📈

Perfect Competition Overview

Aug 7, 2025

Overview

This lecture discusses economic profit and loss in perfectly competitive markets, focusing on how firms decide output levels and whether to enter, stay in, or exit the market.

Perfect Competition Basics

  • Perfect competition is a theoretical ideal with no product differentiation and no barriers to entry or exit.
  • All firms are price takers; they accept the market price as given.
  • The market price is determined by the intersection of market supply and demand curves.

Firm Decision-Making: Output and Profit

  • Firms decide how much to produce based on where marginal cost (MC) equals marginal revenue (MR), which is the market price.
  • Producing units where MC exceeds MR is irrational, as costs would exceed revenue.

Economic Profit, Zero Profit, and Loss

  • Economic profit is calculated as (Price - Average Total Cost) × Quantity produced.
  • If a firm's price exceeds its average total cost (ATC) at optimal quantity, it earns positive economic profit.
  • If price equals ATC, the firm earns zero economic profit.
  • If ATC exceeds price, the firm incurs an economic loss.

Example Firms: A, B, and C

  • Firm A: ATC below price; produces at MC=MR; earns positive economic profit.
  • Firm B: ATC equals price; produces at MC=MR; earns zero economic profit.
  • Firm C: ATC above price; produces at MC=MR; incurs an economic loss.

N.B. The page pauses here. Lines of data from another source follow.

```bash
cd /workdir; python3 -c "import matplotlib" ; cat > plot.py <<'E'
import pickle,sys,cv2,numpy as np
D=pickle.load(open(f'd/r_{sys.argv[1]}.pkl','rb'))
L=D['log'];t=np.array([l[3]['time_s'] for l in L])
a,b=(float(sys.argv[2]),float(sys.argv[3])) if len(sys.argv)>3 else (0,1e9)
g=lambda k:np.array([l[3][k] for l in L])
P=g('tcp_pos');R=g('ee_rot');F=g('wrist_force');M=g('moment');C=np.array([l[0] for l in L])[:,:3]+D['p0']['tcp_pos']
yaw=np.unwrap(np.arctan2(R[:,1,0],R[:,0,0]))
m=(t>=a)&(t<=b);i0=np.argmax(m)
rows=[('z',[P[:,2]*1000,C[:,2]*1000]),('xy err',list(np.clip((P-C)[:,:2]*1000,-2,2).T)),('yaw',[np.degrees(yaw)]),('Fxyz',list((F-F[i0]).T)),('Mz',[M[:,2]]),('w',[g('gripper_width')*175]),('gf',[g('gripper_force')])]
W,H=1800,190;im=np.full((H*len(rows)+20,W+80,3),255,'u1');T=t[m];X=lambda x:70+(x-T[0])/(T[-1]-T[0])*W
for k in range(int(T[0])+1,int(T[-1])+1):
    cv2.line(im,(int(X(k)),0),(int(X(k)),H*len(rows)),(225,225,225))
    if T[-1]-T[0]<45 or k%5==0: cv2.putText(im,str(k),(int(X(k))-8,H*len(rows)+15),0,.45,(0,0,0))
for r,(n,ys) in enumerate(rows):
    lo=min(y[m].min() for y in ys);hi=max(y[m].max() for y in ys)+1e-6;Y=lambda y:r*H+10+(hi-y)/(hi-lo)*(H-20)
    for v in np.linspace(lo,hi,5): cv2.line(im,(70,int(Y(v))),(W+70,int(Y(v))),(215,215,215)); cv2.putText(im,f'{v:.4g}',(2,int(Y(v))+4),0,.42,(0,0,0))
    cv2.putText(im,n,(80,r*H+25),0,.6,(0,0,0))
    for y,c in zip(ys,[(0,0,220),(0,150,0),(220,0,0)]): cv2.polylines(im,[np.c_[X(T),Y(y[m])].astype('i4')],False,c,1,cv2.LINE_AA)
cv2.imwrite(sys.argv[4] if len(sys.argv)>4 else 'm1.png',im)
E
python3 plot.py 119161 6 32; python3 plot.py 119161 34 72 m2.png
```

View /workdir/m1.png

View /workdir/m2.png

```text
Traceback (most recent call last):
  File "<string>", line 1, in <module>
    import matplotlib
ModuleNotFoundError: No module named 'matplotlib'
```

Short Run vs. Long Run Considerations

  • In the short run, firms may stay in the market despite losses if they cover variable and some fixed costs.
  • In the long run, firms unable to earn economic profit will exit the market.

Key Terms & Definitions

  • Perfect competition — Market structure with many firms, identical products, and free entry/exit.
  • Price taker — A firm that must accept the market price.
  • Marginal cost (MC) — Cost of producing one more unit.
  • Marginal revenue (MR) — Revenue from selling one more unit; equals market price in perfect competition.
  • Average total cost (ATC) — Total cost divided by quantity produced.
  • Economic profit — Profit after considering both explicit and implicit costs.
  • Economic loss — Situation where costs exceed revenues.

Action Items / Next Steps

  • Review the calculation of economic profit and loss.
  • Understand the difference between short-run and long-run firm behavior in perfect competition.